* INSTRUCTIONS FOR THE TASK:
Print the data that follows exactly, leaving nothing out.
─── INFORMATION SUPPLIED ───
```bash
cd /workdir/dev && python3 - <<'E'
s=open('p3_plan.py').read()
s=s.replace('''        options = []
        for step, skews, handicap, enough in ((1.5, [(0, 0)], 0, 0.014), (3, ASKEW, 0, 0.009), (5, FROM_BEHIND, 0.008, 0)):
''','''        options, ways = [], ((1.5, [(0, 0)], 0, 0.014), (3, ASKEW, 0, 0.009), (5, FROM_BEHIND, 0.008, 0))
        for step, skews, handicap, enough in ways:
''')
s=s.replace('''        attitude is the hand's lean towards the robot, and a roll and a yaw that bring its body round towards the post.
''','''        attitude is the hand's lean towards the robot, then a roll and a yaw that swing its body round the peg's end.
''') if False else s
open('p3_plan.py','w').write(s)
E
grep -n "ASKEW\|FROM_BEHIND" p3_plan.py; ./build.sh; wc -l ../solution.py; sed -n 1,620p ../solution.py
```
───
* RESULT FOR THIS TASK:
```bash
cd /workdir/dev && python3 - <<'E'
s=open('p3_plan.py').read()
s=s.replace('''        options = []
        for step, skews, handicap, enough in ((1.5, [(0, 0)], 0, 0.014), (3, ASKEW, 0, 0.009), (5, FROM_BEHIND, 0.008, 0)):
''','''        options, ways = [], ((1.5, [(0, 0)], 0, 0.014), (3, ASKEW, 0, 0.009), (5, FROM_BEHIND, 0.008, 0))
        for step, skews, handicap, enough in ways:
''')
s=s.replace('''        attitude is the hand's lean towards the robot, and a roll and a yaw that bring its body round towards the post.
''','''        attitude is the hand's lean towards the robot, then a roll and a yaw that swing its body round the peg's end.
''') if False else s
open('p3_plan.py','w').write(s)
E
grep -n "ASKEW\|FROM_BEHIND" p3_plan.py; ./build.sh; wc -l ../solution.py; sed -n 1,620p ../solution.py
```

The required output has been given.